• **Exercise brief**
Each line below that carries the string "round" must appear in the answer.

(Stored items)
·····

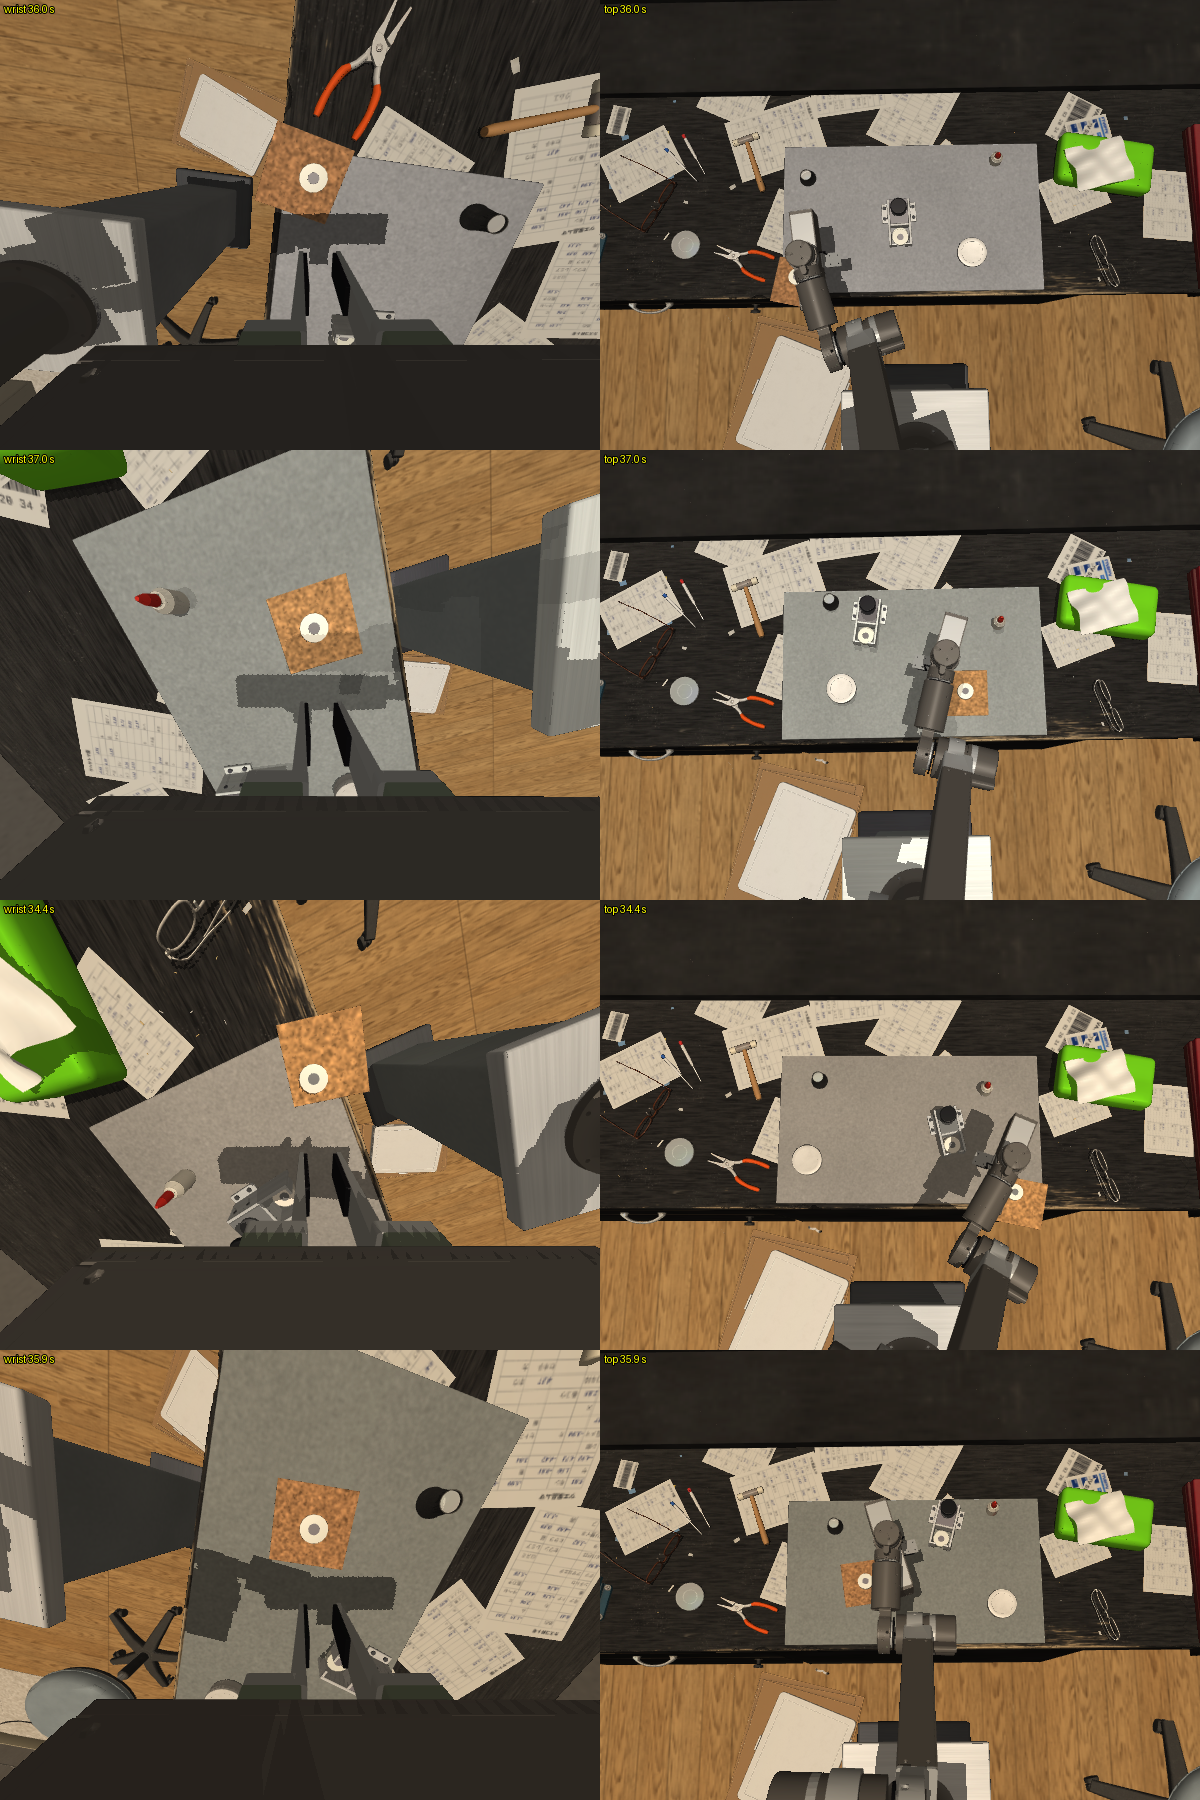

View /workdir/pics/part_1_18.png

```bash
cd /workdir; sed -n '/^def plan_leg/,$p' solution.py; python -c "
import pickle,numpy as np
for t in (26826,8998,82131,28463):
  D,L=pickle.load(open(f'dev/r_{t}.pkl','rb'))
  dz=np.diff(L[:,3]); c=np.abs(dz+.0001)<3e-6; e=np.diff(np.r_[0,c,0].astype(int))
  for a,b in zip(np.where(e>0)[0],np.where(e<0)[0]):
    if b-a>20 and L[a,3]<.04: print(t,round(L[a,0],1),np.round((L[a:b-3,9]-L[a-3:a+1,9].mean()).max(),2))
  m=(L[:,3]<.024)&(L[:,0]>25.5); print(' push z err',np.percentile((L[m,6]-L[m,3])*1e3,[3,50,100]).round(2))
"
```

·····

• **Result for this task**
    if b-a>20 and L[a,3]<.04: print(t,round(L[a,0],1),np.round((L[a:b-3,9]-L[a-3:a+1,9].mean()).max(),2))
  m=(L[:,3]<.024)&(L[:,0]>25.5); print(' push z err',np.percentile((L[m,6]-L[m,3])*1e3,[3,50,100]).round(2))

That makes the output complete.